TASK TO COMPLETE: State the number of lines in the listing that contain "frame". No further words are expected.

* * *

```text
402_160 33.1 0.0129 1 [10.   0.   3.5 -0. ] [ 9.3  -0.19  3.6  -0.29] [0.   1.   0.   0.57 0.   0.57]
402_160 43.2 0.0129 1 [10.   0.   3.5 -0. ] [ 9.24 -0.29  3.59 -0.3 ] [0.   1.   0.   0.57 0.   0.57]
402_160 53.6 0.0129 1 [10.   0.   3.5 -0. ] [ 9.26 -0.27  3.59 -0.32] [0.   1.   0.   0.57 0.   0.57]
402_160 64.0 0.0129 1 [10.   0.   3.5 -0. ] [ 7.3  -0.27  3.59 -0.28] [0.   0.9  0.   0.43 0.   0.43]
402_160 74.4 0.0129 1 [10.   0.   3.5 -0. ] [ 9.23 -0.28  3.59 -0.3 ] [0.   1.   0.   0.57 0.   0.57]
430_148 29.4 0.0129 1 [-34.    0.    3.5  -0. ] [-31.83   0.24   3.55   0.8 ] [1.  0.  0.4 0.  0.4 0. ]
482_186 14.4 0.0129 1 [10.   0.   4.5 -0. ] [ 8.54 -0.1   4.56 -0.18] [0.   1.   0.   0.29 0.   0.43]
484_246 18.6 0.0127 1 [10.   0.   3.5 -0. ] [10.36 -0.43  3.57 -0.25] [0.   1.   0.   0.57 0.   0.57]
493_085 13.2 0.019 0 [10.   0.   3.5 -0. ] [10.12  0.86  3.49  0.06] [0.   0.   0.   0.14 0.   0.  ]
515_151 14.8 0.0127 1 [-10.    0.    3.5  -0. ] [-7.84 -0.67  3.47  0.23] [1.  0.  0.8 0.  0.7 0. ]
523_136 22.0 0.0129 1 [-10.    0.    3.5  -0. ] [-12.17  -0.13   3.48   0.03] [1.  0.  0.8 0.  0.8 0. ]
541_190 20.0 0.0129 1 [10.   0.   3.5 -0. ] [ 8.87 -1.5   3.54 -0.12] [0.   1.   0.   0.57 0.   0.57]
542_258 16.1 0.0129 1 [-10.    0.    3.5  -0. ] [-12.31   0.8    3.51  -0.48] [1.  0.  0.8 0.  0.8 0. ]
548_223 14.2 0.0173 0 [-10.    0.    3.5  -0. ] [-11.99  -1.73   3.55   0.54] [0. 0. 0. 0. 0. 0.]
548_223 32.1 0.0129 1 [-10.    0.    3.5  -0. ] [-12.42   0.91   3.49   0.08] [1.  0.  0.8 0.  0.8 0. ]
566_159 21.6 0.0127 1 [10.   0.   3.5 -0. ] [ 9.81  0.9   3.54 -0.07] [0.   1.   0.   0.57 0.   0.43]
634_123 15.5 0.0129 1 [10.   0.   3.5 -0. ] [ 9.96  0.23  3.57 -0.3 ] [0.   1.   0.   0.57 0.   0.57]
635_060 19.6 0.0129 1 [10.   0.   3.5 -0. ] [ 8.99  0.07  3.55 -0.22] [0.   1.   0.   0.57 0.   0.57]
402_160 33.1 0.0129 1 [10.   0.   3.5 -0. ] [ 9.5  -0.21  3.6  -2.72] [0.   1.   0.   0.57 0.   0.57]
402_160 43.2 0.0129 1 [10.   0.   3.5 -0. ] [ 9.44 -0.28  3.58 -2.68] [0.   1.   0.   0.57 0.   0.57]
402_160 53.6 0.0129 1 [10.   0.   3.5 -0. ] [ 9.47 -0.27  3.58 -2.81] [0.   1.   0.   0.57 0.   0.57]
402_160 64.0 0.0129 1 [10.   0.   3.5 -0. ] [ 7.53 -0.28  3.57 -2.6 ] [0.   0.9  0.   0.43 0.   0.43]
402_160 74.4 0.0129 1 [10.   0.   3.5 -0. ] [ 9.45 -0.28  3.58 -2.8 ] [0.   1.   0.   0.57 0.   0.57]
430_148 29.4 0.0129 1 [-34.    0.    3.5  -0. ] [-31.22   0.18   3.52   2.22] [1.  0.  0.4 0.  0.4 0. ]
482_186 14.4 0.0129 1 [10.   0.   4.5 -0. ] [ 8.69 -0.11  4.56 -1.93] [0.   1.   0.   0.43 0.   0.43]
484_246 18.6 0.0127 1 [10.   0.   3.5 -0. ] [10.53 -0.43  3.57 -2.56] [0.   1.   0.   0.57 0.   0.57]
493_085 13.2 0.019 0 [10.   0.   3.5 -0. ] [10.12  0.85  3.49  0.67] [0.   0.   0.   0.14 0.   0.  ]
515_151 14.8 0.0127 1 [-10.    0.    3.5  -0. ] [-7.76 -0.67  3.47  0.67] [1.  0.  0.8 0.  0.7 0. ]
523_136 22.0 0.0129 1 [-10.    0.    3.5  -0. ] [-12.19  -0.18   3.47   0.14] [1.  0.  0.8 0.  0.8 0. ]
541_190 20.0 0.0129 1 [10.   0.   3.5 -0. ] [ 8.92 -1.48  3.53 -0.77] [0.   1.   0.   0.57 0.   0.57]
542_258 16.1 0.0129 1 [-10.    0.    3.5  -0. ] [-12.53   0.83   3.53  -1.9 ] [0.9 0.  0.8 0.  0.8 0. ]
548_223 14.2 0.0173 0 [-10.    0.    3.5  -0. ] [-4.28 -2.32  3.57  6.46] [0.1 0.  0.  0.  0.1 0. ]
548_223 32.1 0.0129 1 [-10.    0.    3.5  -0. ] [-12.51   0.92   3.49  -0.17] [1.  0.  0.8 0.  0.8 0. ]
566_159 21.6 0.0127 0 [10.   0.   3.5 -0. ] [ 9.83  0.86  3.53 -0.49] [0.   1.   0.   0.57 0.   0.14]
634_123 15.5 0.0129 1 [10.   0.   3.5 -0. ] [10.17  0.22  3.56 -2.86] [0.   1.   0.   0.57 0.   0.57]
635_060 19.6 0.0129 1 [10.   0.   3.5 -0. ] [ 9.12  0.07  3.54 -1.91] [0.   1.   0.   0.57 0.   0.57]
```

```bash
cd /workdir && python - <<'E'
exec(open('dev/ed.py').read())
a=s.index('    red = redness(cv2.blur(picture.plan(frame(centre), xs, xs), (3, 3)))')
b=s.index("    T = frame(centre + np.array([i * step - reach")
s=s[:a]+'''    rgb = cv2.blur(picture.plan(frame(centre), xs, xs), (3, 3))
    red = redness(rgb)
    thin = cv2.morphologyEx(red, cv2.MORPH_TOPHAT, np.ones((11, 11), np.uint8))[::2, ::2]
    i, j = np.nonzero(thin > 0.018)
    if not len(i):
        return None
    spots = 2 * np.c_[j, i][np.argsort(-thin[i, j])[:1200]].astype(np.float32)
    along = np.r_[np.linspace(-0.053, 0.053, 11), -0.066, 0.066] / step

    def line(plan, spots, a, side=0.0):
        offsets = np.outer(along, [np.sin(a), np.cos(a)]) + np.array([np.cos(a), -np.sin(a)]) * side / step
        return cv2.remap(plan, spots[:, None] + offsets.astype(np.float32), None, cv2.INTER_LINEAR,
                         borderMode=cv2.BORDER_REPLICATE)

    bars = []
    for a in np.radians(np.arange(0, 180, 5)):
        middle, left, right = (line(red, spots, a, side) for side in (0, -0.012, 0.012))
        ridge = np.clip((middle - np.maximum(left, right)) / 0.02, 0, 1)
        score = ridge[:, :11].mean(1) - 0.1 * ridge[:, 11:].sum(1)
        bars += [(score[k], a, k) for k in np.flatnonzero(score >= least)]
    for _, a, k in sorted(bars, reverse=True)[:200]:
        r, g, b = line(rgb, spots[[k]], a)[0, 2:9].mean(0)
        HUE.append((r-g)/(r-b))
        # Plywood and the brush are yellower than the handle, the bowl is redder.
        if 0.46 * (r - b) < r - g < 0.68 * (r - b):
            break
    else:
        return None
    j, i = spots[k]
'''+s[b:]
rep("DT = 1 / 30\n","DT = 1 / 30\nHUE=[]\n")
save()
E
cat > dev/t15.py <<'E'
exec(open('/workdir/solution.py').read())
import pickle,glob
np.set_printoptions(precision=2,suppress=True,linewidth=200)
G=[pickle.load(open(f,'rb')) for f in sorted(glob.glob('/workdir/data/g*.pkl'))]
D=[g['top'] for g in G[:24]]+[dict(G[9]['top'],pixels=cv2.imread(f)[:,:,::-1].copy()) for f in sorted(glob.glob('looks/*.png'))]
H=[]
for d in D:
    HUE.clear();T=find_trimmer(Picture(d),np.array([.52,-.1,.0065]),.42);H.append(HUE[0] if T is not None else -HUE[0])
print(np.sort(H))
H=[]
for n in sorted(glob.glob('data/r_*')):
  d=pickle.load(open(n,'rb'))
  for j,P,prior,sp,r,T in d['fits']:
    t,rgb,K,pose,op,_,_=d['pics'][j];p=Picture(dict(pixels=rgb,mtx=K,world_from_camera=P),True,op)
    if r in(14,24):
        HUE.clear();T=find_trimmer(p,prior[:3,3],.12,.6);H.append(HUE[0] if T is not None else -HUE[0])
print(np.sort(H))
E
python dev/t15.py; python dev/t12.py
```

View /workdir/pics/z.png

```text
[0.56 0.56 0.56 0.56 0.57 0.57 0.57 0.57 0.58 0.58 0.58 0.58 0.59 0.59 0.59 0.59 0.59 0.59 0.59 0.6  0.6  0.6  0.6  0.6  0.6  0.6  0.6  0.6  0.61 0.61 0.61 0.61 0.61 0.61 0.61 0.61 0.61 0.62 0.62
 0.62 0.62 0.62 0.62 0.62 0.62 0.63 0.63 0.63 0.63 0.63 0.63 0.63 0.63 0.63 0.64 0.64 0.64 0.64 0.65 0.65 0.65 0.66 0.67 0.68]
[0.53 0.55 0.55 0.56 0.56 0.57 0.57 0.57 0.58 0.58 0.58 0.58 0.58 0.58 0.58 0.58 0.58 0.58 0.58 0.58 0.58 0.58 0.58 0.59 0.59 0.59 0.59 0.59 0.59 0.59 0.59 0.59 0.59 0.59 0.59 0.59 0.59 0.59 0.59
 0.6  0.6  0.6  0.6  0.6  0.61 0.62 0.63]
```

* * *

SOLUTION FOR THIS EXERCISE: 3